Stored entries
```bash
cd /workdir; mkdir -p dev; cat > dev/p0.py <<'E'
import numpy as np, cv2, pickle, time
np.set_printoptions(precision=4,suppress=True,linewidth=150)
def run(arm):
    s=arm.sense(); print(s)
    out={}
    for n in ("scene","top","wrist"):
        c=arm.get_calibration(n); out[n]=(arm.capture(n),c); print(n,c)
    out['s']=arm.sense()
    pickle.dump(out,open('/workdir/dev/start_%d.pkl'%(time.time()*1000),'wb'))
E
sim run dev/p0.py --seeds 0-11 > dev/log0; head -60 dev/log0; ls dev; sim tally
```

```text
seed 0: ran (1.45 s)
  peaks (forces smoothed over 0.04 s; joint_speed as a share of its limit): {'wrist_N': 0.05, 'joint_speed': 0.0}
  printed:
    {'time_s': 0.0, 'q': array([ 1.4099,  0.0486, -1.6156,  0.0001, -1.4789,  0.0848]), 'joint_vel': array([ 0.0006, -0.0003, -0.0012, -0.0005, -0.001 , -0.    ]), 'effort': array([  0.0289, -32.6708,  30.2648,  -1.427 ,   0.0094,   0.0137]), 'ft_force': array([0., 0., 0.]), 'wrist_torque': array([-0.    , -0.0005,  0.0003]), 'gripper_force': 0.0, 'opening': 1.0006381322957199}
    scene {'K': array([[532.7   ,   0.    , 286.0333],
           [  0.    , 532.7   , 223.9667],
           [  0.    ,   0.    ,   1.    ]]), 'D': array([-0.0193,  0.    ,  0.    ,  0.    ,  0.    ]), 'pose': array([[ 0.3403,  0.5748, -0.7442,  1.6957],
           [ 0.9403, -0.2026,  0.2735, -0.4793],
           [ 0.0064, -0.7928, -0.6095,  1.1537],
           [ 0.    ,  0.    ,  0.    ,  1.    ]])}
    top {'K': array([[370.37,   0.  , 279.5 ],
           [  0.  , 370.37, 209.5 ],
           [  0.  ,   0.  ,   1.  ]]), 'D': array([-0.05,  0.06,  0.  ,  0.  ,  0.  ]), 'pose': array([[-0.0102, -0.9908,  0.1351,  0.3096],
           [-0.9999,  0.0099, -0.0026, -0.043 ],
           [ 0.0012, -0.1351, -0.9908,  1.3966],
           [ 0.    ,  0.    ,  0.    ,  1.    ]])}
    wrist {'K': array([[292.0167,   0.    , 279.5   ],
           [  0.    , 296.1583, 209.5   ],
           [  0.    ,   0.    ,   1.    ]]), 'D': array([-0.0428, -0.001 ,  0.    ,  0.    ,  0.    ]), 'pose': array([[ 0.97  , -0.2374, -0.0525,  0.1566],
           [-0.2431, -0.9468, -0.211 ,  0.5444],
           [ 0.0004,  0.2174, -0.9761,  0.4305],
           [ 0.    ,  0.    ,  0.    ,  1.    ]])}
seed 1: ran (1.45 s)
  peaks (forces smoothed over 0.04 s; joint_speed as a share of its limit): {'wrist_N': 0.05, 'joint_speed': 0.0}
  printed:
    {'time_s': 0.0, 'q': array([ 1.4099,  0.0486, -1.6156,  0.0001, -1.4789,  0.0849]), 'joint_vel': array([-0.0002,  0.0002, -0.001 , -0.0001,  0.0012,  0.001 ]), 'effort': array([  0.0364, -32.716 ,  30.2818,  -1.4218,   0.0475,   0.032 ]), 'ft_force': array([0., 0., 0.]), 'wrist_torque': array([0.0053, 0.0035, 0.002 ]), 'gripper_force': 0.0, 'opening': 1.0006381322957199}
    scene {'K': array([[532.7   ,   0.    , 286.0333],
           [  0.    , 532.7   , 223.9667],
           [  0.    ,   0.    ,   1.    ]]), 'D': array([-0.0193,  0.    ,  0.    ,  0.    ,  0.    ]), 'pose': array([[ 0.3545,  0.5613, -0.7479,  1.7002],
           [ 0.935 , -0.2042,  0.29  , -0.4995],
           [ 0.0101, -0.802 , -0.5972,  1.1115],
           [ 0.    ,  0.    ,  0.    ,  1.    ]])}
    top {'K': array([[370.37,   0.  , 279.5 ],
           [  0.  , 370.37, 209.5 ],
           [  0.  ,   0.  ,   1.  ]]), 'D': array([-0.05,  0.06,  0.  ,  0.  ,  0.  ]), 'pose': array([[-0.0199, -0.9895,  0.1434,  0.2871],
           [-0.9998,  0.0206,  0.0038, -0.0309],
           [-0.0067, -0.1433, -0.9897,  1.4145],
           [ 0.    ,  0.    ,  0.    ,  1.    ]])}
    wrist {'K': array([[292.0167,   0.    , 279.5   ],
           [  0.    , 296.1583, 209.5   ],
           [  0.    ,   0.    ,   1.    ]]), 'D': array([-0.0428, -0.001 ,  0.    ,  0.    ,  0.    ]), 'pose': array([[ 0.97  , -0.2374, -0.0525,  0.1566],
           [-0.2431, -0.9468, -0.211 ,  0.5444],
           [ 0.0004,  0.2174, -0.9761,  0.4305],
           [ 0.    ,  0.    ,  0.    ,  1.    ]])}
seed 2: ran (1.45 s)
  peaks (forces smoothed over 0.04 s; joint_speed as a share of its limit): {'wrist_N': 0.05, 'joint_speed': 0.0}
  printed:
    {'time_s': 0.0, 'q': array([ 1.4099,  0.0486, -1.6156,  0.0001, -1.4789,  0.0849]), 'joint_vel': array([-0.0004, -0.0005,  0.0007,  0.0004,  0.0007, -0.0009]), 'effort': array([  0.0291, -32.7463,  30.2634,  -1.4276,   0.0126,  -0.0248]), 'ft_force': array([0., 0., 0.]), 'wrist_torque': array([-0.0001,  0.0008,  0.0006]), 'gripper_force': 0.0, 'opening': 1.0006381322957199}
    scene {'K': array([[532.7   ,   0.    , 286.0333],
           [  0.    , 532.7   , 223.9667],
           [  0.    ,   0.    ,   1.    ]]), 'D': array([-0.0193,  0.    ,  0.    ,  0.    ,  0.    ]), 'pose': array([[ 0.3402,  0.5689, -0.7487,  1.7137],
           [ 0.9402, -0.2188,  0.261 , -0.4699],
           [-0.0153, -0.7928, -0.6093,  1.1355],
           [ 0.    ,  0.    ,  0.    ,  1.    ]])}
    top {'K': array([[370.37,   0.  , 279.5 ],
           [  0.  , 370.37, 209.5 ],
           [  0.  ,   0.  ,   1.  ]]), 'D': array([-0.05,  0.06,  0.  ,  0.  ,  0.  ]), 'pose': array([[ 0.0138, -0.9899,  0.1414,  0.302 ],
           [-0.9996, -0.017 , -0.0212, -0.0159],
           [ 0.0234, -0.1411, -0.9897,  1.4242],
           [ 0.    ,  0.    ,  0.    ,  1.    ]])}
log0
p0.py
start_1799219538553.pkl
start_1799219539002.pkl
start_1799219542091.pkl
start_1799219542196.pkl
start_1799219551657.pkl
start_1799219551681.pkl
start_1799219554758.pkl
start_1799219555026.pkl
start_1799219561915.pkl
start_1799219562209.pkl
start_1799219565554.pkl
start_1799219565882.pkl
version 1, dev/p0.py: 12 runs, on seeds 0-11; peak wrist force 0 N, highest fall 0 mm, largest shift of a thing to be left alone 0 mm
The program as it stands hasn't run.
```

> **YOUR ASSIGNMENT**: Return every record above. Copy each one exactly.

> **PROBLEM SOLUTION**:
```bash
cd /workdir; mkdir -p dev; cat > dev/p0.py <<'E'
import numpy as np, cv2, pickle, time
np.set_printoptions(precision=4,suppress=True,linewidth=150)
def run(arm):
    s=arm.sense(); print(s)
    out={}
    for n in ("scene","top","wrist"):
        c=arm.get_calibration(n); out[n]=(arm.capture(n),c); print(n,c)
    out['s']=arm.sense()
    pickle.dump(out,open('/workdir/dev/start_%d.pkl'%(time.time()*1000),'wb'))
E
sim run dev/p0.py --seeds 0-11 > dev/log0; head -60 dev/log0; ls dev; sim tally
```

```text
seed 0: ran (1.45 s)
  peaks (forces smoothed over 0.04 s; joint_speed as a share of its limit): {'wrist_N': 0.05, 'joint_speed': 0.0}
  printed:
    {'time_s': 0.0, 'q': array([ 1.4099,  0.0486, -1.6156,  0.0001, -1.4789,  0.0848]), 'joint_vel': array([ 0.0006, -0.0003, -0.0012, -0.0005, -0.001 , -0.    ]), 'effort': array([  0.0289, -32.6708,  30.2648,  -1.427 ,   0.0094,   0.0137]), 'ft_force': array([0., 0., 0.]), 'wrist_torque': array([-0.    , -0.0005,  0.0003]), 'gripper_force': 0.0, 'opening': 1.0006381322957199}
    scene {'K': array([[532.7   ,   0.    , 286.0333],
           [  0.    , 532.7   , 223.9667],
           [  0.    ,   0.    ,   1.    ]]), 'D': array([-0.0193,  0.    ,  0.    ,  0.    ,  0.    ]), 'pose': array([[ 0.3403,  0.5748, -0.7442,  1.6957],
           [ 0.9403, -0.2026,  0.2735, -0.4793],
           [ 0.0064, -0.7928, -0.6095,  1.1537],
           [ 0.    ,  0.    ,  0.    ,  1.    ]])}
    top {'K': array([[370.37,   0.  , 279.5 ],
           [  0.  , 370.37, 209.5 ],
           [  0.  ,   0.  ,   1.  ]]), 'D': array([-0.05,  0.06,  0.  ,  0.  ,  0.  ]), 'pose': array([[-0.0102, -0.9908,  0.1351,  0.3096],
           [-0.9999,  0.0099, -0.0026, -0.043 ],
           [ 0.0012, -0.1351, -0.9908,  1.3966],
           [ 0.    ,  0.    ,  0.    ,  1.    ]])}
    wrist {'K': array([[292.0167,   0.    , 279.5   ],
           [  0.    , 296.1583, 209.5   ],
           [  0.    ,   0.    ,   1.    ]]), 'D': array([-0.0428, -0.001 ,  0.    ,  0.    ,  0.    ]), 'pose': array([[ 0.97  , -0.2374, -0.0525,  0.1566],
           [-0.2431, -0.9468, -0.211 ,  0.5444],
           [ 0.0004,  0.2174, -0.9761,  0.4305],
           [ 0.    ,  0.    ,  0.    ,  1.    ]])}
seed 1: ran (1.45 s)
  peaks (forces smoothed over 0.04 s; joint_speed as a share of its limit): {'wrist_N': 0.05, 'joint_speed': 0.0}
  printed:
    {'time_s': 0.0, 'q': array([ 1.4099,  0.0486, -1.6156,  0.0001, -1.4789,  0.0849]), 'joint_vel': array([-0.0002,  0.0002, -0.001 , -0.0001,  0.0012,  0.001 ]), 'effort': array([  0.0364, -32.716 ,  30.2818,  -1.4218,   0.0475,   0.032 ]), 'ft_force': array([0., 0., 0.]), 'wrist_torque': array([0.0053, 0.0035, 0.002 ]), 'gripper_force': 0.0, 'opening': 1.0006381322957199}
    scene {'K': array([[532.7   ,   0.    , 286.0333],
           [  0.    , 532.7   , 223.9667],
           [  0.    ,   0.    ,   1.    ]]), 'D': array([-0.0193,  0.    ,  0.    ,  0.    ,  0.    ]), 'pose': array([[ 0.3545,  0.5613, -0.7479,  1.7002],
           [ 0.935 , -0.2042,  0.29  , -0.4995],
           [ 0.0101, -0.802 , -0.5972,  1.1115],
           [ 0.    ,  0.    ,  0.    ,  1.    ]])}
    top {'K': array([[370.37,   0.  , 279.5 ],
           [  0.  , 370.37, 209.5 ],
           [  0.  ,   0.  ,   1.  ]]), 'D': array([-0.05,  0.06,  0.  ,  0.  ,  0.  ]), 'pose': array([[-0.0199, -0.9895,  0.1434,  0.2871],
           [-0.9998,  0.0206,  0.0038, -0.0309],
           [-0.0067, -0.1433, -0.9897,  1.4145],
           [ 0.    ,  0.    ,  0.    ,  1.    ]])}
    wrist {'K': array([[292.0167,   0.    , 279.5   ],
           [  0.    , 296.1583, 209.5   ],
           [  0.    ,   0.    ,   1.    ]]), 'D': array([-0.0428, -0.001 ,  0.    ,  0.    ,  0.    ]), 'pose': array([[ 0.97  , -0.2374, -0.0525,  0.1566],
           [-0.2431, -0.9468, -0.211 ,  0.5444],
           [ 0.0004,  0.2174, -0.9761,  0.4305],
           [ 0.    ,  0.    ,  0.    ,  1.    ]])}
seed 2: ran (1.45 s)
  peaks (forces smoothed over 0.04 s; joint_speed as a share of its limit): {'wrist_N': 0.05, 'joint_speed': 0.0}
  printed:
    {'time_s': 0.0, 'q': array([ 1.4099,  0.0486, -1.6156,  0.0001, -1.4789,  0.0849]), 'joint_vel': array([-0.0004, -0.0005,  0.0007,  0.0004,  0.0007, -0.0009]), 'effort': array([  0.0291, -32.7463,  30.2634,  -1.4276,   0.0126,  -0.0248]), 'ft_force': array([0., 0., 0.]), 'wrist_torque': array([-0.0001,  0.0008,  0.0006]), 'gripper_force': 0.0, 'opening': 1.0006381322957199}
    scene {'K': array([[532.7   ,   0.    , 286.0333],
           [  0.    , 532.7   , 223.9667],
           [  0.    ,   0.    ,   1.    ]]), 'D': array([-0.0193,  0.    ,  0.    ,  0.    ,  0.    ]), 'pose': array([[ 0.3402,  0.5689, -0.7487,  1.7137],
           [ 0.9402, -0.2188,  0.261 , -0.4699],
           [-0.0153, -0.7928, -0.6093,  1.1355],
           [ 0.    ,  0.    ,  0.    ,  1.    ]])}
    top {'K': array([[370.37,   0.  , 279.5 ],
           [  0.  , 370.37, 209.5 ],
           [  0.  ,   0.  ,   1.  ]]), 'D': array([-0.05,  0.06,  0.  ,  0.  ,  0.  ]), 'pose': array([[ 0.0138, -0.9899,  0.1414,  0.302 ],
           [-0.9996, -0.017 , -0.0212, -0.0159],
           [ 0.0234, -0.1411, -0.9897,  1.4242],
           [ 0.    ,  0.    ,  0.    ,  1.    ]])}
log0
p0.py
start_1799219538553.pkl
start_1799219539002.pkl
start_1799219542091.pkl
start_1799219542196.pkl
start_1799219551657.pkl
start_1799219551681.pkl
start_1799219554758.pkl
start_1799219555026.pkl
start_1799219561915.pkl
start_1799219562209.pkl
start_1799219565554.pkl
start_1799219565882.pkl
version 1, dev/p0.py: 12 runs, on seeds 0-11; peak wrist force 0 N, highest fall 0 mm, largest shift of a thing to be left alone 0 mm
The program as it stands hasn't run.
```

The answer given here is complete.